His hand stroked down her hair as he used the tips of two fingers on his other hand to tilt her chin up. “Death comes for everyone, Bryna, sooner or later your time will come, but it can’t be right now.”
She searched his face. “I want to be with you.”
“I know,” he murmured softly. “But you need to live. I can survive forever without you if I know there is still a you, but I can’t if there isn’t anything left of you, sunshine.”
This wasn’t fair. She couldn’t survive without him. Hadn’t she already proved how much she messed everything up without him? The thought of Vincent never existing again was enough to promptly send her into the pending meltdown.
Chapter 10
He decided he was the bastard he felt like. He held her while she cried. No matter how much her tears shredded him. He was going to hold her for as long as she needed him to. No matter what he did or how he tried to spin it in his head, every tear she cried was his fault since the day they’d met.
He wasn’t stupid enough not to learn his lesson the first time around. Trying to prevent himself from ever meeting her had turned out catastrophic. There was something huge in this he was missing. Which brought him back to Caleb and his mysterious need for Bryna to bake him cookies. There was no way she’d learn to bake in this time line, but it was possible she learned to do it in another, possibly one where Vincent lived. But saving himself still went against Felix’s number one rule. He tried to shake off the hope.

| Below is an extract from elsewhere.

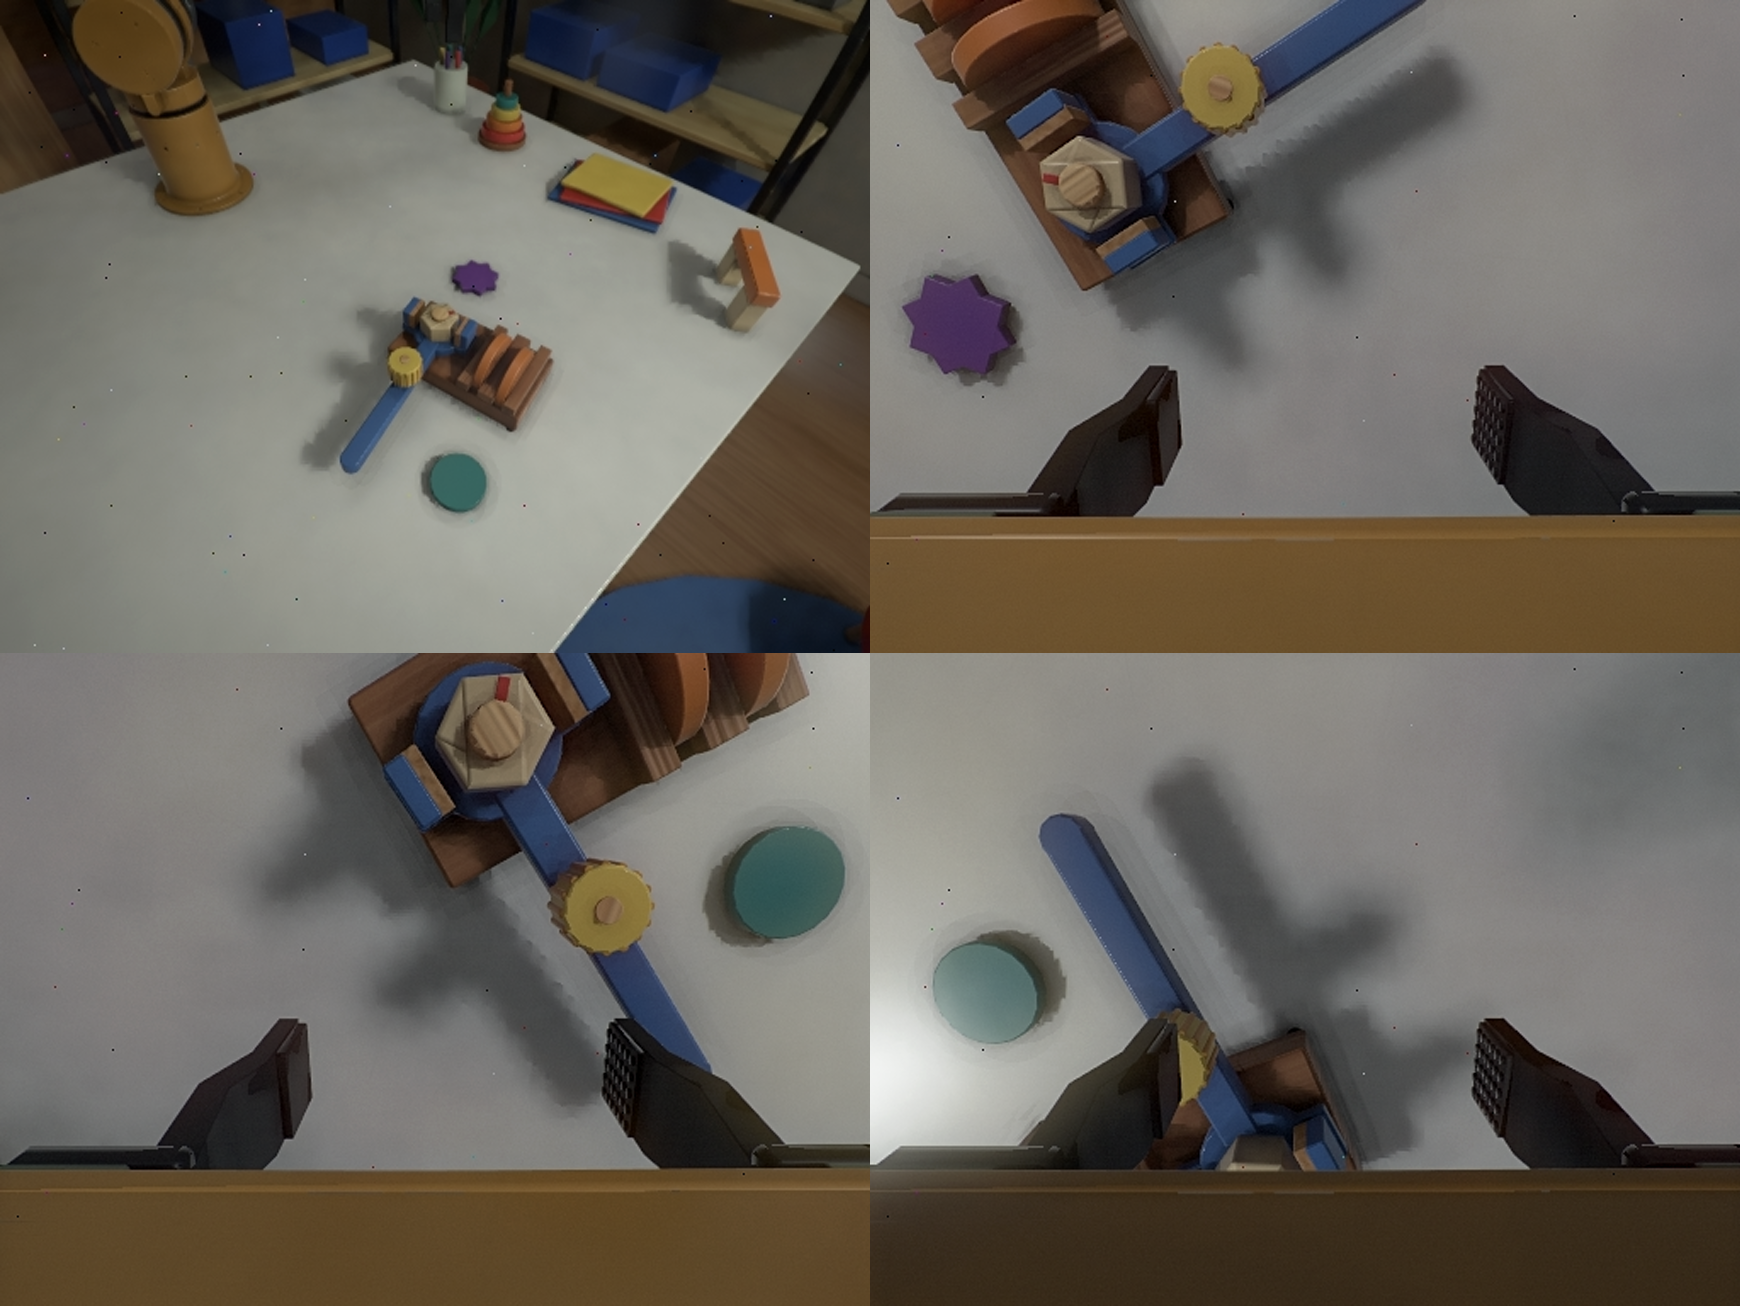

Just as soon as she was done falling apart yet one more time because of him, he’d summon Caleb, and go have a talk with this Andy guy.
He really didn’t like the surge of jealousy that she’d found a guy friend she depended on when a supernatural crisis hit. This was his specialty, and she should have been able to call on him.
“You’re shaking the room,” she murmured between hiccups. She sniffled a few times and then looked up at him. “So this is it? We really weren’t supposed to be together?”
If she could have asked any other question, he might not have felt like his chest was about to cave in. Love did a lot of things. It had saved the world hundreds of times. It was the closest thing two people living could get to Heaven. When it was real, it was destined. Their love had been real. It was still real. He swallowed hard and stooped down so they were closer to eye level. “That’s the worst part, babe. We were—are—in love. That doesn’t get any more destined than that, but death is what it is.”
Her face crumpled as she looked down and picked at her pinky finger. “Then don’t be dead.”
He ground his teeth together. “If I thought it might actually get you what you want, I would, but I can’t go back and save myself. It kind of defeats the point of death.”
She let out a huge sigh. “Fine.” She turned away from him. “I need to go get a shower and then get dressed. If something big is coming at me I should warn Andy. He gets pissy when evil things get past him.”
There she was talking about this Andy guy again. He wasn’t going to think about it. He’d assess the bastard, and if he could pass the inspection, maybe he’d think about doing something with it later. Much later. Like after he’d saved her life and she was ready to move on. Yeah. That would work. Just as soon as he could convince himself to let some other man love her.